In places like Urabá, the idea of governing from the Left fed concerns that politicians and activists would continue to pay for enacting left land policies with their lives. The history of the UP was, in this sense, a specter of death. And yet, people like Alirio continued to be actively involved in land politics that the UP had elevated in the region, even as they took pains to distance themselves from the party. The UP was thus also a locus of political memory: of the material knowledge of how to use crops to establish a rural invasion, or of political expertise around how to build collective power in urban neighborhoods. It was a living political resource that people drew upon as they reimagined and reenacted how to deal with the question of land.
Specters of the Left, of course, did not mean the same thing to everyone. Large landholders in Urabá nearly uniformly associated the idea of left land policies with the FARC, locating them in the domain of the war rather than of legitimate governance. State bureaucrats in the leadup to the peace process also associated them with the FARC, but understood them as an opportunity to bring the FARC to the negotiating table, only to find that state plans for land restitution did not necessarily align with the FARC’s priorities around land.
For each of these constituencies, these specters produced what Susan Lepselter calls “resonance,” their uncanny returns on ballots, peace efforts, and political platforms activating intersecting yet sharply distinct narratives of the Left at both intimate and public scales. These narratives gained intensity because of their connection to historical conflicts and traumas, particularly those related to land, and because of the dissonance between different perceptions of the Left as popular inspiration, cautionary tale, and communist threat.

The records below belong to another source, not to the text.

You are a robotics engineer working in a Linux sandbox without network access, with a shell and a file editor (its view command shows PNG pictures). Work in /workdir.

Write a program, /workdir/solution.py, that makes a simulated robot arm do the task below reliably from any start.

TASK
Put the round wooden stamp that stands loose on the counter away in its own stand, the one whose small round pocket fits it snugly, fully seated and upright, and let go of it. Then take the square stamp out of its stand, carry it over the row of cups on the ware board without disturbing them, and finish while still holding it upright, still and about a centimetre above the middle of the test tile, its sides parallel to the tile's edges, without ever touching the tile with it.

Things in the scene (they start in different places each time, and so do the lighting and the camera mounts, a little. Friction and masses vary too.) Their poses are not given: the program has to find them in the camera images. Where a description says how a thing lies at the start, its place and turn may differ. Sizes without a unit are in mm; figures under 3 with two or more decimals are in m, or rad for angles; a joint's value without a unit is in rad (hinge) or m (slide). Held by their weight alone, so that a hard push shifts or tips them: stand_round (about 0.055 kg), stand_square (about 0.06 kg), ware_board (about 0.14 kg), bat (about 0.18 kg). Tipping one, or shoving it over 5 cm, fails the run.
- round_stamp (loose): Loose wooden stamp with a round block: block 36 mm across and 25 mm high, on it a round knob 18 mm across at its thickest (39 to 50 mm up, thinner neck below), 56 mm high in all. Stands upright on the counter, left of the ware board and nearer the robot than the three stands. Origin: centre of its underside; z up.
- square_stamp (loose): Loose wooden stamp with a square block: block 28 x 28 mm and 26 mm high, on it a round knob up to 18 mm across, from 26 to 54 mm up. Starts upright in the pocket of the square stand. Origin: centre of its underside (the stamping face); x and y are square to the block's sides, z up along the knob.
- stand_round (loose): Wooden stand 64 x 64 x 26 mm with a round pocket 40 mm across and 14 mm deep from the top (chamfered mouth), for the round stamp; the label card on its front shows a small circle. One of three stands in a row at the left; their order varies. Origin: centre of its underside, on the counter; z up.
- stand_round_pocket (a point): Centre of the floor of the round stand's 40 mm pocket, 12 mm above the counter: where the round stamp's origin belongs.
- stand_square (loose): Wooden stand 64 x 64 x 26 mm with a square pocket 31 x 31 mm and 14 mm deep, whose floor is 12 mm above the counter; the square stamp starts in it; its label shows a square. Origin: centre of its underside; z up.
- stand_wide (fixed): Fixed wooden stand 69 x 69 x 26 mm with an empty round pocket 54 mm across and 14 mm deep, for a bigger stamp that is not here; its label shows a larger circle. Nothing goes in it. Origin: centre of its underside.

It is this resonance that also accompanies this administration. The land policies they enact will frequently be read as part of existing narratives, reinforcing them and intensifying them. From places like Urabá, governing from the Left will not necessarily be understood as a break with history, but rather as the next iteration of a story that already exists, met with political memory honed over decades of war that has the potential to both open up and constrain the possibilities available to the Left. This is both the challenge, and the gift, of Petro’s ghosts.